Proprio da Mosca arrivano segnali interessati: apprezzamenti generici sul fatto che gli Stati Uniti “stiano lavorando a un piano”. A Bruxelles questo viene letto come un campanello d’allarme, perché una proposta accolta positivamente dal Cremlino rischia di essere sbilanciata a favore dell’aggressore. La guerra, però, non è solo diplomazia. La Russia continua i suoi attacchi alle infrastrutture energetiche ucraine mentre osserva le mosse americane, consapevole che un’Ucraina privata di armi e garanzie solide sarebbe un vicino più gestibile.
L’Italia, attraverso il ministro degli Esteri Antonio Tajani, mantiene una posizione lineare: il piano americano può essere un punto di partenza, ma non può essere imposto a Kyiv né può prescindere dalla presenza dell’Unione europea.
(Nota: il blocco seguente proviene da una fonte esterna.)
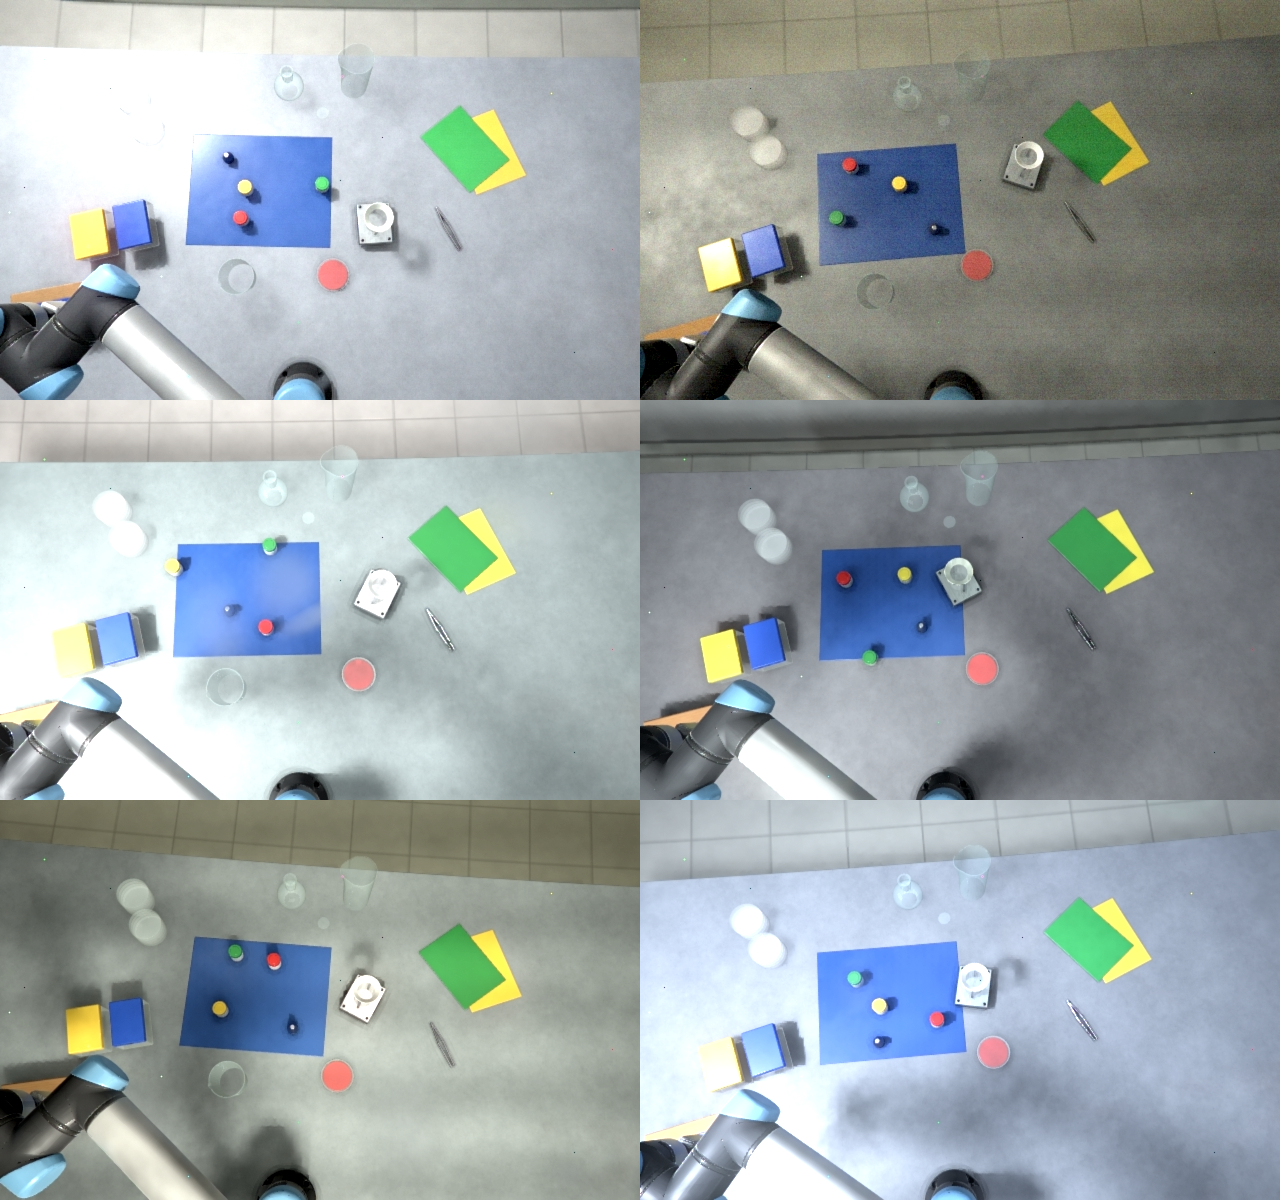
Roma insiste su un cessate il fuoco credibile, su garanzie di sicurezza reali e su un ruolo europeo pieno nella ricostruzione e nella verifica delle eventuali intese. È una linea che cerca di coniugare fedeltà transatlantica e centralità europea, e che si muove nel solco delle conclusioni del Consiglio europeo.
Il punto è stabilire cosa sia davvero negoziabile e cosa no. La rinuncia ai territori occupati oggi appare incompatibile con il diritto internazionale e con le stesse risoluzioni europee; le garanzie di sicurezza non possono essere un simulacro; le capacità militari ucraine non possono essere ridotte a un livello che trasformerebbe il Paese in un cuscinetto vulnerabile; l’Europa non può essere ridotta al ruolo di notaio; e le tempistiche non possono essere dettate da ultimatum che rischiano di produrre soluzioni fragili. A Ginevra tutto questo si discute con prudenza, ma anche con la consapevolezza che la storia non aspetta.
Dalla riunione svizzera non uscirà un accordo politico, troppo profonde le distanze e troppo sensibili i dossier. Ma potrebbe emergere ciò che oggi serve davvero: una mappa dei punti condivisibili, un linguaggio comune sulle garanzie di sicurezza, un calendario di passi successivi e una cornice politica che permetta a Europa, Ucraina e Stati Uniti di continuare a parlarne. È un risultato modesto, forse. Ma nella diplomazia dei conflitti complessi, togliere la nebbia è già un passo di sostanza.
La posta in gioco riguarda anche i cittadini europei, che al di là delle formule diplomatiche si trovano in un bivio storico. Un’Ucraina forte e protetta riduce il rischio di nuove avventure militari ai confini dell’Unione, preserva la credibilità del diritto internazionale e stabilizza le rotte economiche. Un’Ucraina normalizzata in una neutralità vigilata, invece, aprirebbe una stagione di incertezza in cui la sicurezza europea sarebbe costantemente a rischio. È questo che spiega la durezza con cui le cancellerie europee difendono l’idea di una pace giusta, non semplicemente rapida.
Nei prossimi giorni l’attenzione si sposterà sulla capacità dei 27 di trovare una posizione realmente comune, sulla disponibilità americana a chiarire i meccanismi di garanzia e sul margine negoziale che Kyiv riuscirà a conquistare. Ginevra non è il luogo della firma, ma è il passaggio obbligato in cui l’Europa decide che peso vuole avere, l’Ucraina decide quanto può cedere e gli Stati Uniti misurano quanto sono pronti ad ascoltare. In mezzo, c’è una guerra che continua e una diplomazia che, per una volta, sembra intenzionata a non farsi trovare impreparata.